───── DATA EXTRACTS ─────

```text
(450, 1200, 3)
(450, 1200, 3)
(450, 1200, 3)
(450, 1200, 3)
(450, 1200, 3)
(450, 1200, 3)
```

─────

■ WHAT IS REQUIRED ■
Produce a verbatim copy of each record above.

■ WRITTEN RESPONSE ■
```text
(450, 1200, 3)
(450, 1200, 3)
(450, 1200, 3)
(450, 1200, 3)
(450, 1200, 3)
(450, 1200, 3)
```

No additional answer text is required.